Someone close to me, someone I love, was violated. I call it rape. Other people do not, and their refusal to name it for what it is frustrates me. In fact, it angers me.
Here--with permission--is the story:
A woman enters a new relationship with a man that she likes, a lot. They hang out, and talk, and laugh, and get to know one another. They have sex. They have fun and enjoy each other's company. The woman tells the man that they can only have sex if they use condoms. She is on birth control, but she is being smart. The man tries to get her to stop using condoms, but she insists that they are a necessity. He complains, but concedes. Then, sometimes, he does not concede. Sometimes, he takes the condom off after sex has begun. When she tells him no, not like this, he is charming and reassuring. "It will be fine." She is frustrated and tired of arguing. She does not continue to fight.
Weeks later. She gets sick. Her fever is high enough to cause hallucinations. She thinks it is the flu. She takes ibuprofen and tries to sleep. She gets worse. Finally, with a fever over 104 degrees, she heads to the emergency room. There she is given antibiotics and a diagnosis: STDs, potentially incurable ones. Hopefully not life-threatening ones.
She confronts the man, and he immediately apologizes. He does not deflect, he does not get defensive. He apologizes and says he didn't know. He says he loves her. He says he's sorry. So, so, sorry.But is he apologizing for rape? Because that's what he did. He raped her. She said no, and he kept going.
Some people have already started shaming her. Some people have told her she "put herself in this situation." These are people who are supposed to care about, love her. Other people feel sorry for her, but do not call this crime what it is. It is "unfortunate." Yes, perhaps. But it is also rape.
It doesn't matter if she said yes in the first place; that "yes" had conditions that were no longer met when he took off the condom. That "yes" was void.
And it wouldn't matter if she said "yes" and then decided "no." When one person says no, it is the other person's responsibility to stop.

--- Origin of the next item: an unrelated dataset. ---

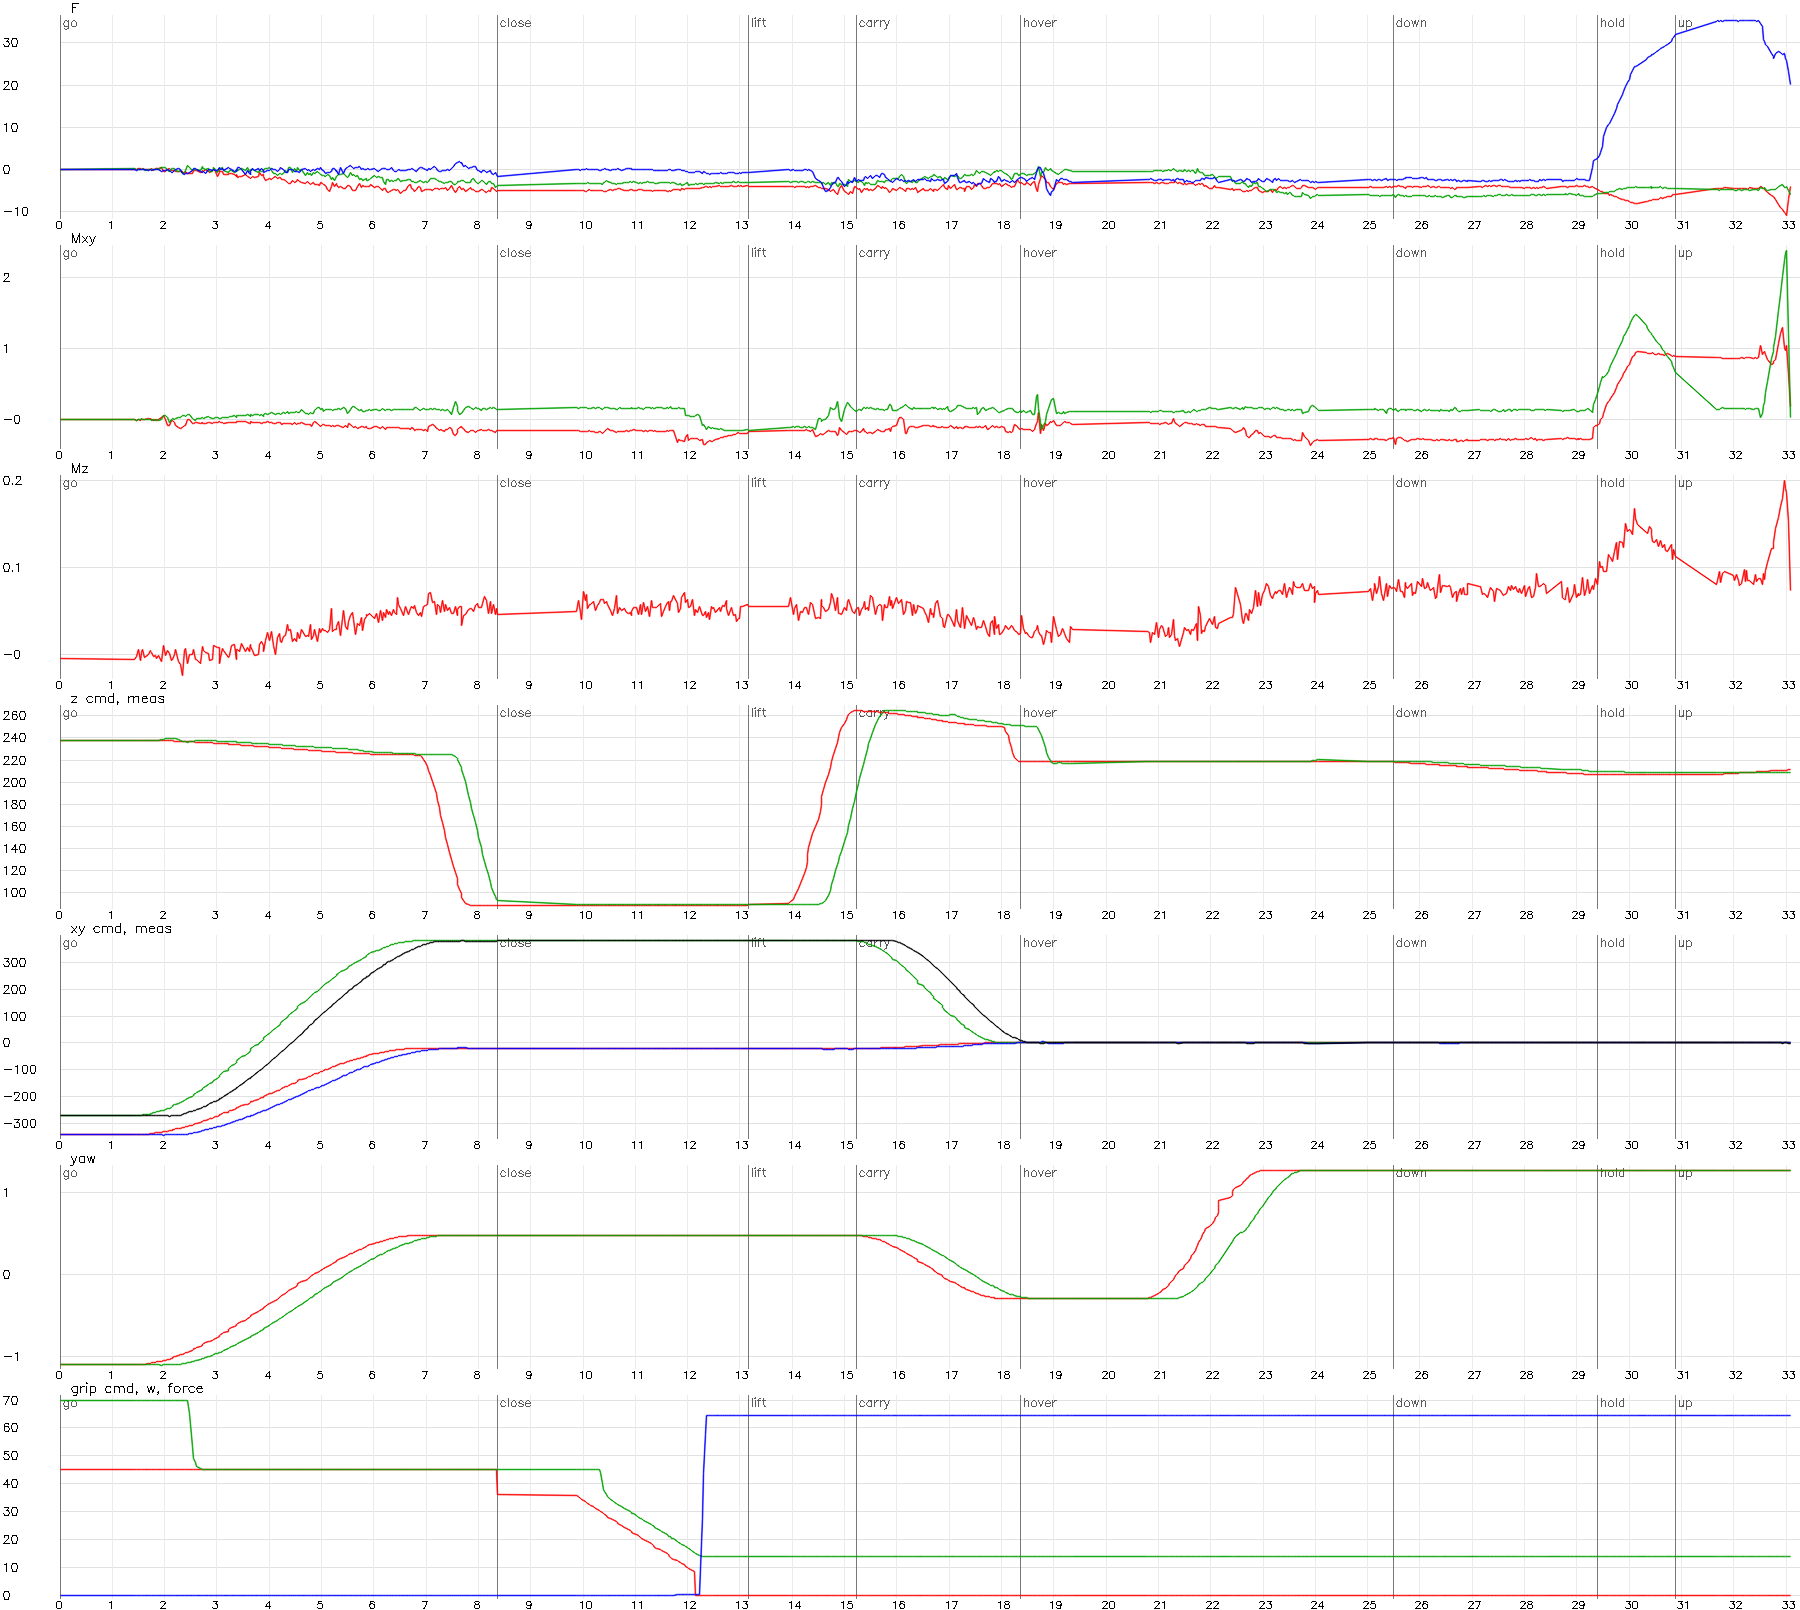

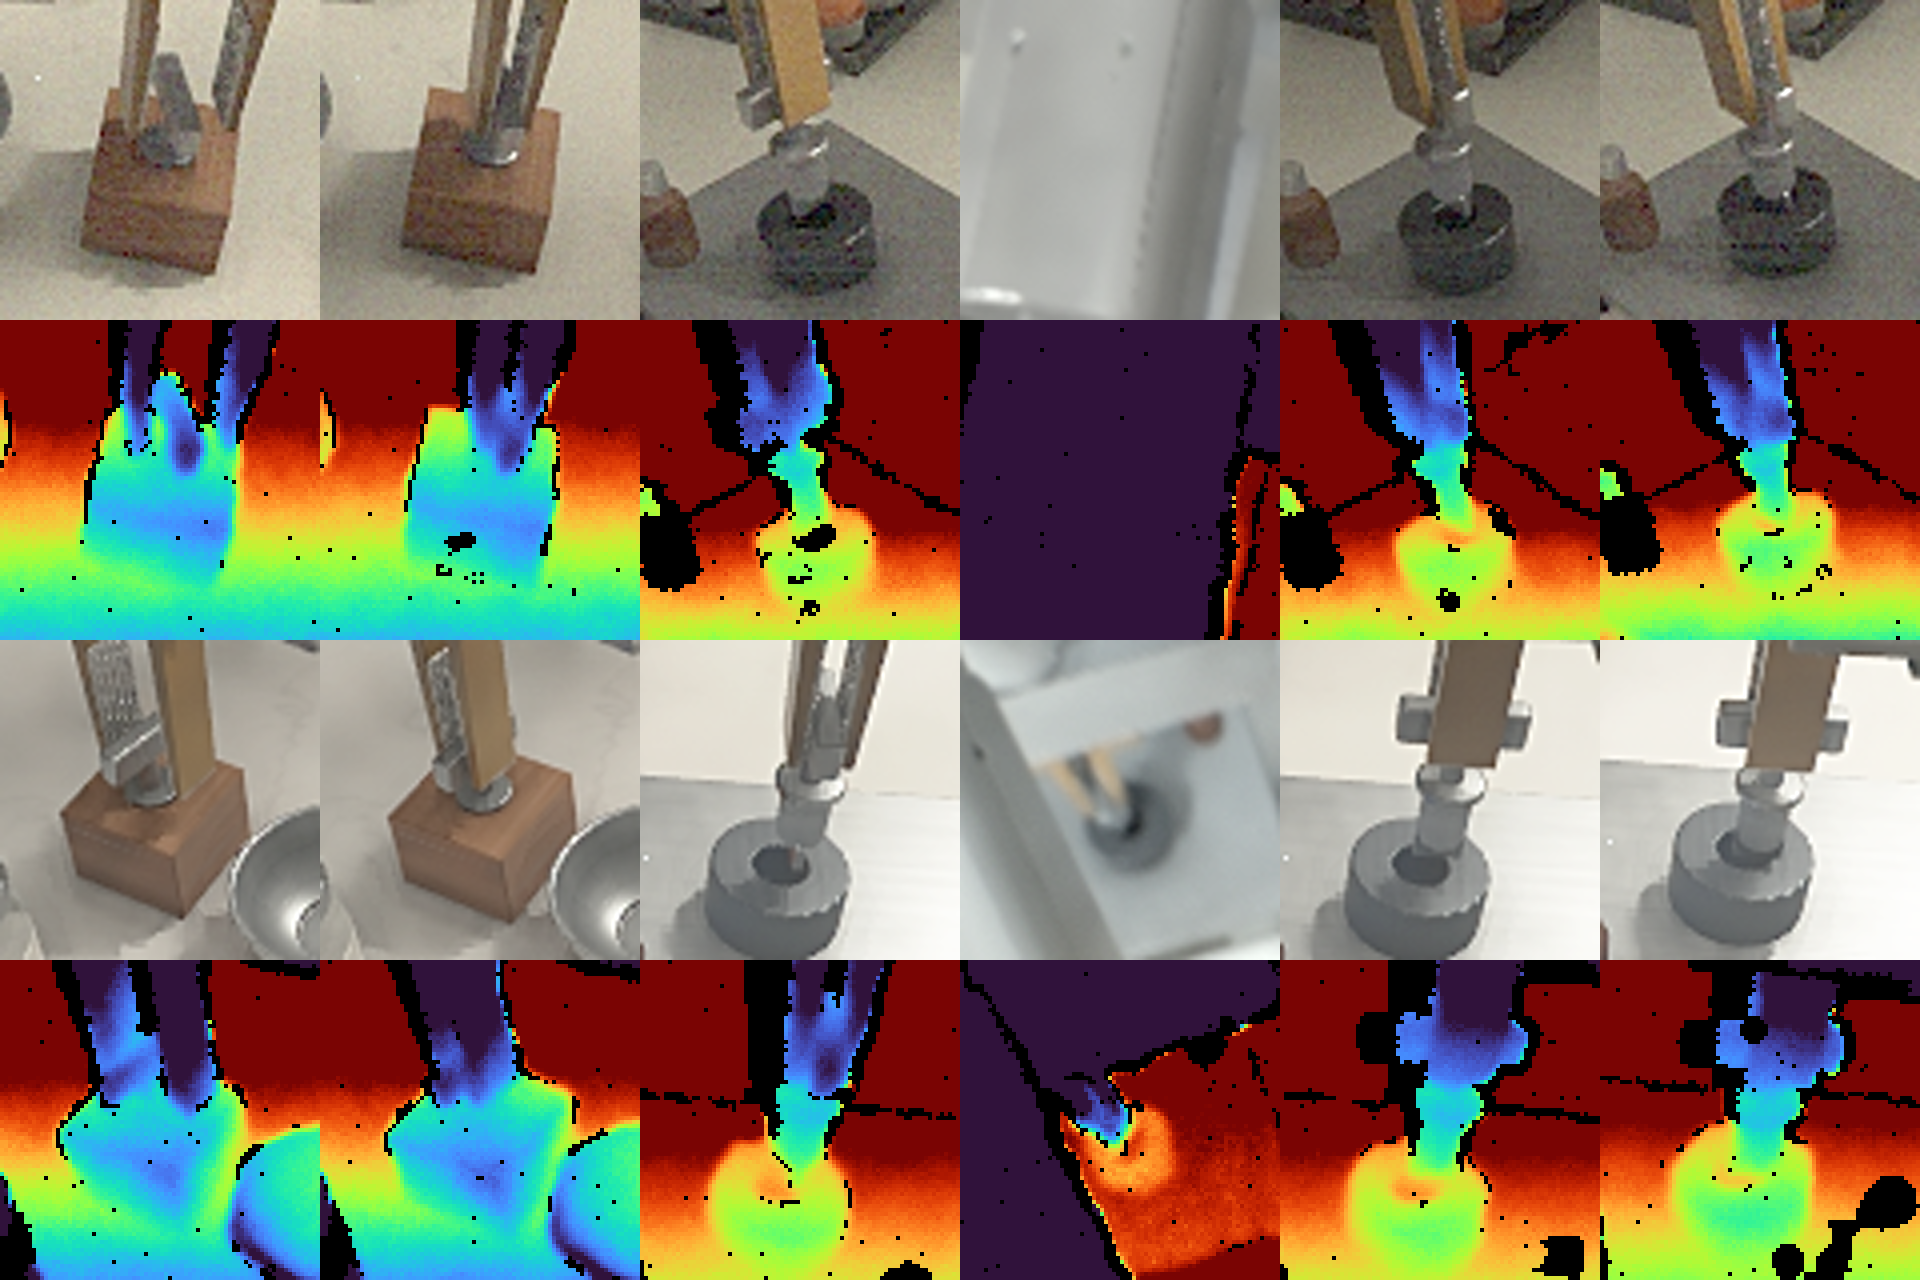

She does not deserve to be shamed over wanting to have a healthy, adult, sexual relationship. That is her right. She has the right to want pleasure. She has the right to want love. She has the right to have sex.
She also has the right to say no, and that right was violated.
I am so, so angry at the man who did this. I am also angry at those who refuse to acknowledge it.
We live in a culture that excuses and sometimes (like in the video below) glorifies rape and sexual predation.
People say that it's too difficult to call this type of situation "rape" because it's too hard to determine consent. Too hard? As blue milk excellently explains, it doesn't have to be difficult at all, and it can be damn sexy:
I don’t know why the idea has persisted that asking for consent is necessarily a clinical business – what is stilted about – more? do you want to? do you like? Because “mood-killer”? Are you kidding me? That moment when they close the space between you both and ask you to put your cards on the table – is this on or not, can I do this with you – is one of the most heart-flippingly exciting moments in all of existence. Eat those moments up because they are the episodes of your life that you will daydream about when you’re ninety years old.Do you know what's not sexy? Harboring a potentially lifelong disease because someone could not take "no" for an answer. That? That is rape.